Temporal Progression of Aortic Valve Pathogenesis in a Mouse Model of Osteogenesis Imperfecta. J Cardiovasc Dev Dis. 2023;10(8):355
J Cardiovasc Dev Dis. 2023;10(8):355
This work was supported by NIH/NHLBI R01HL142685 (JL), Advancing a Healthier Wisconsin #5520519 (J.L.), and the Peter Sommerhauser Endowment Fund for Quality, Outcomes and Research (J.L.). The mass spectrometry work at The Jackson Laboratory utilized instrumentation obtained through the NIH S10 award (S10 OD026816).

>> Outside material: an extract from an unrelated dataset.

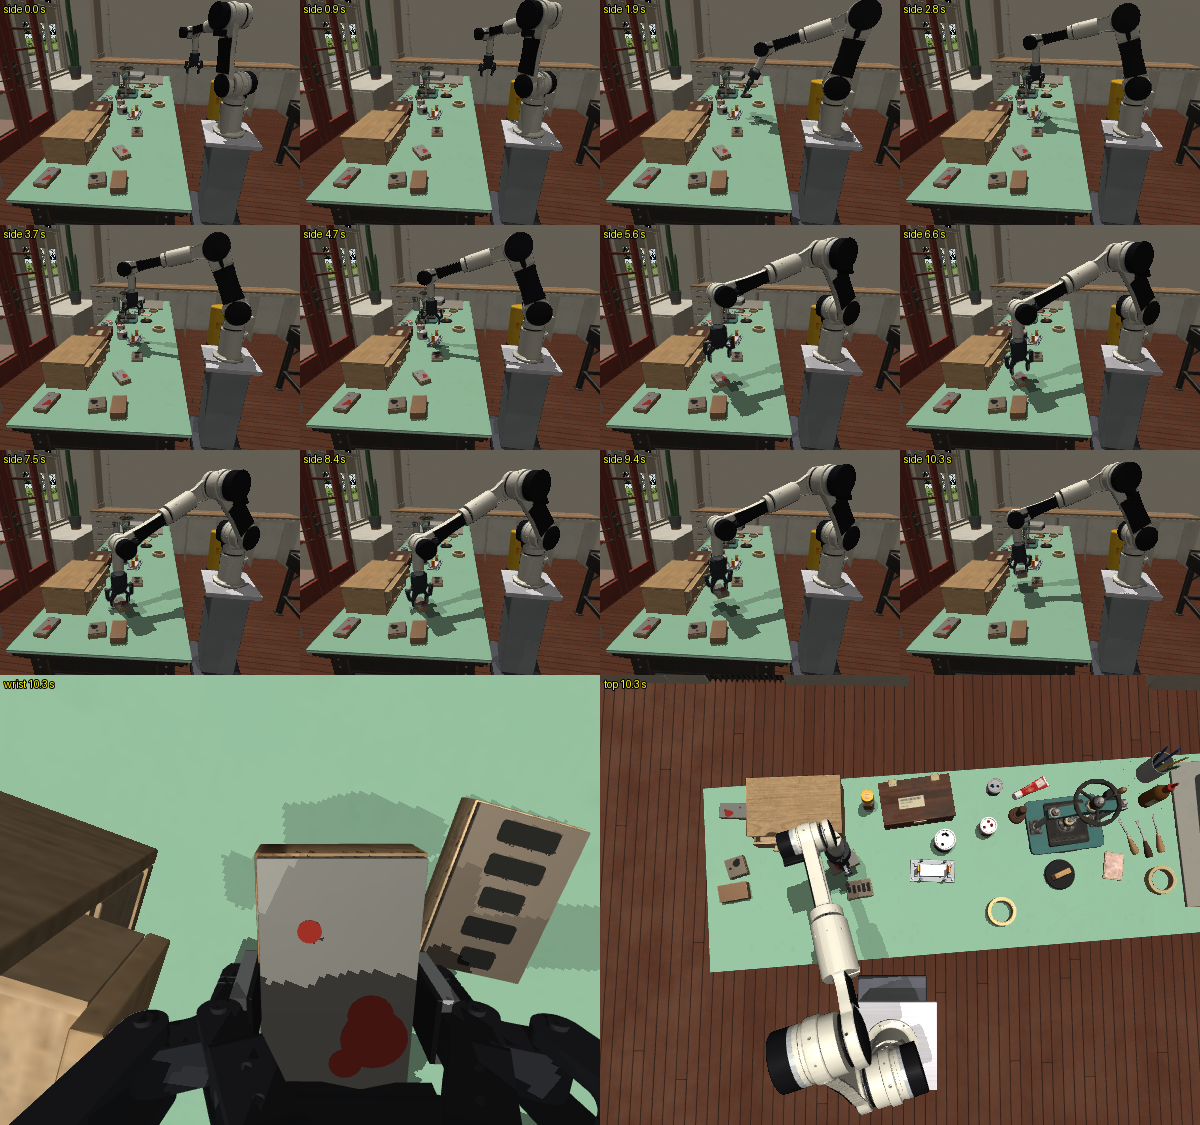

Organization of extracellular matrix (ECM) components, including collagens, proteoglycans, and elastin, is essential for maintaining the structure and function of heart valves throughout life. Mutations in ECM genes cause connective tissue disorders, including Osteogenesis Imperfecta (OI), and progressive debilitating heart valve dysfunction is common in these patients. Despite this, effective treatment options are limited to end-stage interventions. Mice with a homozygous frameshift mutation in col1a2 serve as a murine model of OI (oim/oim), and therefore, they were used in this study to examine the pathobiology of aortic valve (AoV) disease in this patient population at structural, functional, and molecular levels. Temporal echocardiography of oim/oim mice revealed AoV dysfunction by the late stages of disease in 12-month-old mice. However, structural and proteomic changes were apparent much earlier, at 3 months of age, and were associated with disturbances in ECM homeostasis primarily related to collagen and proteoglycan abnormalities and disorganization. Together, findings from this study provide insights into the underpinnings of late onset AoV dysfunction in connective tissue disease patients that can be used for the development of mechanistic-based therapies administered early to halt progression, thereby avoiding late-stage surgical intervention.